This book is a collection of papers by anthropologists, psychiatrists, psychologists, and historians who are currently studying schizophrenia, its subjective dimensions, and the cultural processes through which these dimensions are experienced. The book's editors are Janis H. Jenkins, a professor of anthropology and psychiatry in the United States, and Robert J. Barrett, a professor of psychiatry from Australia.
The 13 chapters of this volume are divided into three parts. The first part deals with culture, self, and experience. The second part includes some approaches to investigating the experience of schizophrenia, and the final part looks at subjectivity and emotion. The first chapter is written by Jenkins, who, drawing on multiple cultural theories, examines the cultural grounding of subjective experience in schizophrenia as a paradigm for understanding fundamental human processes. The book includes extensive documentation that the outcome of persons with a diagnosis of schizophrenia and related disorders in the industrialized world is less favorable than in the developing countries.

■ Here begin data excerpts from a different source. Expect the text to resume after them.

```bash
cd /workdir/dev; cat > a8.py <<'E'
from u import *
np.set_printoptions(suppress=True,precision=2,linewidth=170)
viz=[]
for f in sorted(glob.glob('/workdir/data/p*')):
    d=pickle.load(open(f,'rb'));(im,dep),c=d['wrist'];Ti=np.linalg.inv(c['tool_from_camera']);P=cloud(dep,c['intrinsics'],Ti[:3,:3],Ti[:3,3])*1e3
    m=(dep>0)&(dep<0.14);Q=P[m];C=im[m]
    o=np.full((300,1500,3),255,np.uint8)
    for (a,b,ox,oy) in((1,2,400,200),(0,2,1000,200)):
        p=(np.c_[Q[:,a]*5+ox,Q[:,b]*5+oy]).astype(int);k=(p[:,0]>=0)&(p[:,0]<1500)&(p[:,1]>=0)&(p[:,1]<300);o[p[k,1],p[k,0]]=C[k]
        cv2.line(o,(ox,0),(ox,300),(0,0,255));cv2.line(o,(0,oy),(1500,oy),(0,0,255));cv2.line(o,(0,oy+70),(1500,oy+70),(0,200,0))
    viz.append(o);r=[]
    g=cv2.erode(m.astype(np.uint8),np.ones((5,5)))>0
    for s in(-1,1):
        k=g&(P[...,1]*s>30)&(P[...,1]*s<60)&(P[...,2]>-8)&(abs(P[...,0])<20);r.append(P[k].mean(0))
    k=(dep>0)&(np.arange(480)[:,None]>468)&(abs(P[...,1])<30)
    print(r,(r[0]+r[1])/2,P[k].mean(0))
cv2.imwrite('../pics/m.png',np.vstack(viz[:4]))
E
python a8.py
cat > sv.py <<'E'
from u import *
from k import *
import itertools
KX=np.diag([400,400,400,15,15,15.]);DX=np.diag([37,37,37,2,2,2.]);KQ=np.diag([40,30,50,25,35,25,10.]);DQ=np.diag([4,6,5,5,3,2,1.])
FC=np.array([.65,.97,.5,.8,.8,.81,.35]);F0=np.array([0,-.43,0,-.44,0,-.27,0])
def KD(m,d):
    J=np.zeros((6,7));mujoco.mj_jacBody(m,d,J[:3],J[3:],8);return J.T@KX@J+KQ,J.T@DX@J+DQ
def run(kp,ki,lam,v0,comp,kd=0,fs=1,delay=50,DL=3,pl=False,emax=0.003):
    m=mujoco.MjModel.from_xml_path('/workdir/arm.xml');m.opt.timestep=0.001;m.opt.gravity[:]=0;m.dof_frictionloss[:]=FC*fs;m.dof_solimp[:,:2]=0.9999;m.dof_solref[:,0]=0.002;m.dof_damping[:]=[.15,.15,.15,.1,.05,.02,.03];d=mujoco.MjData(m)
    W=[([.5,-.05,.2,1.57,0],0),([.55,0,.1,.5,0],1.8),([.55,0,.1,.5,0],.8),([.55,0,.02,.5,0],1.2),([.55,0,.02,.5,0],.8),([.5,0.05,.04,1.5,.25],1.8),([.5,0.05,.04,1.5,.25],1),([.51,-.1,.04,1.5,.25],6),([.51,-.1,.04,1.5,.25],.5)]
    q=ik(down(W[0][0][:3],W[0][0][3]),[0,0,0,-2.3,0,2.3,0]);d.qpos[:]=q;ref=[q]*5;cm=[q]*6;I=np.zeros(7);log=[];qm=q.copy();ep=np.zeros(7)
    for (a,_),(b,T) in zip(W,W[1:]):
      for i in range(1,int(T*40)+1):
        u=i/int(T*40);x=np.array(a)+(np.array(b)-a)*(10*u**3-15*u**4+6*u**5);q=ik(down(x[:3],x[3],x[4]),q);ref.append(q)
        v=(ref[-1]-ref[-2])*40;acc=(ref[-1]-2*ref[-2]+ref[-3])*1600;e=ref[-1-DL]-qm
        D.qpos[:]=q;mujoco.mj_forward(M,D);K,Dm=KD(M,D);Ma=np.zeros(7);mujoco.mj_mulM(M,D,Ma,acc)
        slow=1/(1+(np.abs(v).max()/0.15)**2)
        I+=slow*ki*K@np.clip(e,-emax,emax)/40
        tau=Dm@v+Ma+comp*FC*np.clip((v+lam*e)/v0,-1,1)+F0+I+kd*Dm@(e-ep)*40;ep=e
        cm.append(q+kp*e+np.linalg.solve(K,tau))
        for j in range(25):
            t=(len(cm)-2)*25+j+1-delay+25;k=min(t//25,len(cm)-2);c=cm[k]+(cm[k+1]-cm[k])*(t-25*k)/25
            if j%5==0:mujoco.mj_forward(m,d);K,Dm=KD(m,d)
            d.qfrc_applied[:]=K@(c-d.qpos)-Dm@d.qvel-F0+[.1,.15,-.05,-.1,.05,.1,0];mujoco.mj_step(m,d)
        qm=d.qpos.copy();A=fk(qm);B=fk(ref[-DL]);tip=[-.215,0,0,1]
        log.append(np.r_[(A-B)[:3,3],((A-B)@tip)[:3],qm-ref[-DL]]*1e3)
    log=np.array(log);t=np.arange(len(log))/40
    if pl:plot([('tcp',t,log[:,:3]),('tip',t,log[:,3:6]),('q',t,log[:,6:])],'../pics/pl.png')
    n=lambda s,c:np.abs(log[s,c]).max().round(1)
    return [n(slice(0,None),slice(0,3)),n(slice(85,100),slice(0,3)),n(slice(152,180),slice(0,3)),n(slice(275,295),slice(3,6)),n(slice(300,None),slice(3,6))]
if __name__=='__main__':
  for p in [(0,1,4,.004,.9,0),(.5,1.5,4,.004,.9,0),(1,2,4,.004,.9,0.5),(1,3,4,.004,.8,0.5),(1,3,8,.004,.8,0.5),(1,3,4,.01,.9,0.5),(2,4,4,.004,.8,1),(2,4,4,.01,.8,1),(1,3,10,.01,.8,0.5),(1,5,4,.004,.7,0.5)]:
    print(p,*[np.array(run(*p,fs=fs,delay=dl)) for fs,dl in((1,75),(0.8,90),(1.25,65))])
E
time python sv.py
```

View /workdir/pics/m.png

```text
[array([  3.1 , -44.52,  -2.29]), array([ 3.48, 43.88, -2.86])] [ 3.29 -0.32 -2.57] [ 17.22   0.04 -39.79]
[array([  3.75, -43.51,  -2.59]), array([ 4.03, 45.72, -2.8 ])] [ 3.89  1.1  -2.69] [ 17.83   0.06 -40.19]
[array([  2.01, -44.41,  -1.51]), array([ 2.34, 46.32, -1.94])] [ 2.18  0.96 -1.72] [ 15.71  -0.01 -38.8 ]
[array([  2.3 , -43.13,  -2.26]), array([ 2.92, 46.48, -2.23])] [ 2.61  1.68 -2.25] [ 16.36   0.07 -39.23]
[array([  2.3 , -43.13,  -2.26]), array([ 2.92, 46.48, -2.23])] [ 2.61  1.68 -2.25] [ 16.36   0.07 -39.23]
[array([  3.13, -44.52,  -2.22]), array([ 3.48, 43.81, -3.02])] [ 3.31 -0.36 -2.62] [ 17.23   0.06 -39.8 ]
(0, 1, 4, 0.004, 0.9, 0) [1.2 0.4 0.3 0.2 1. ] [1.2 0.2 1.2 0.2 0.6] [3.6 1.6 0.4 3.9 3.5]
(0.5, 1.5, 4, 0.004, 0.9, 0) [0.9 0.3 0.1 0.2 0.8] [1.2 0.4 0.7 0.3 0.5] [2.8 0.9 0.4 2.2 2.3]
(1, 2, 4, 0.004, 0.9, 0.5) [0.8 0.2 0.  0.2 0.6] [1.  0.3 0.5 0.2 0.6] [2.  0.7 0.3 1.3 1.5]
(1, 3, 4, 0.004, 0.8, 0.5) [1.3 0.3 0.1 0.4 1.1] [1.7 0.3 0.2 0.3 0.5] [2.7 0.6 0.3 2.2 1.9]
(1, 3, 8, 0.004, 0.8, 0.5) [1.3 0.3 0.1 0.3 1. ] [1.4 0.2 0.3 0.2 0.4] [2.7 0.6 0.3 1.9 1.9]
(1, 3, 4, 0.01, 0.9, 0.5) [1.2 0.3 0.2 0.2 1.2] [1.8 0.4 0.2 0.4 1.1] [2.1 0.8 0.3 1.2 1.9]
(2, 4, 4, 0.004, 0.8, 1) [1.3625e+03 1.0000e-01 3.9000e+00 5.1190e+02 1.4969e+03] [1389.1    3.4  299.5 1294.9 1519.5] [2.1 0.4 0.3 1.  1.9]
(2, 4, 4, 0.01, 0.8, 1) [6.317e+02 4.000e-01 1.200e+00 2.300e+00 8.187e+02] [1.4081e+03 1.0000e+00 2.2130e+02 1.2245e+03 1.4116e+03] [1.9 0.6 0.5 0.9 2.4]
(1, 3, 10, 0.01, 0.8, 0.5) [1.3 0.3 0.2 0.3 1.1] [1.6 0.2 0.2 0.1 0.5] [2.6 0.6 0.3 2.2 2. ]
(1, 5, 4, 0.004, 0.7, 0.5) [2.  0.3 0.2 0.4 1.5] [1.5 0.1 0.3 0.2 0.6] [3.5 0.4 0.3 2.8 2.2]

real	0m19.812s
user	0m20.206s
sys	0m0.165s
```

The meaning of culture and its relationship is extensively interrogated in one chapter. There is a fascinating exposé of the importance of understanding the ethnographic underpinnings in order to study the comparative cultural phenomenology, using as an example the Iban of Borneo and interpreting schizophrenia by ethnographic means from Australia. Researchers from South India argue that to understand the influence of culture on the evolution of schizophrenia, one must begin with the ways in which patients and family members situate themselves in a world that is deeply affected by psychosis.
In the second part of this volume, personal experience of schizophrenia is investigated in four different contexts: central Javanese culture of Indonesia; pagalami (madness) in Bangladesh; homeless persons with mental illness in Bogota, Columbia; and symptoms of colonialism among the Yoruba people of Southwest Nigeria. Each of the chapters is outstanding in its depth and clarity. The final part of the book, which deals with subjectivity and emotion, includes a detailed account of the experience in the Swahili culture of Zanzibar. The other chapters deal with the concept of subjectivity in dispute, negative symptoms, common sense and cultural disembedding in the modern age, and the subjective experience of emotion in schizophrenia.
This is a marvelous book that examines the impact of culture and subjective experience in schizophrenia. Instead of applying one set of criteria to all patients, as we generally do in assigning a diagnosis of schizophrenia, this book fosters awareness about conceptualization of the interaction between social and cultural processes and self processes linked to psychosis. While bringing significant research from varying cultures and subcultures belonging to different religious affiliations, this volume raises enormous questions and provides opportunity for future research.
These are times when cultural sensitivity and cultural competence are hot subjects. Schizophrenia, Culture, and Subjectivity: The Edge of Experience has certainly succeeded in its objective of bringing findings of social science research to clinicians for applications in their day-to-day practice with many examples from around the world. This book stimulates the interest of clinicians to understand the distinctive configuration of cultural influences at play in their patient's context. The book is a great resource for all mental health professionals seeking to understand culture and subjective experience in schizophrenia.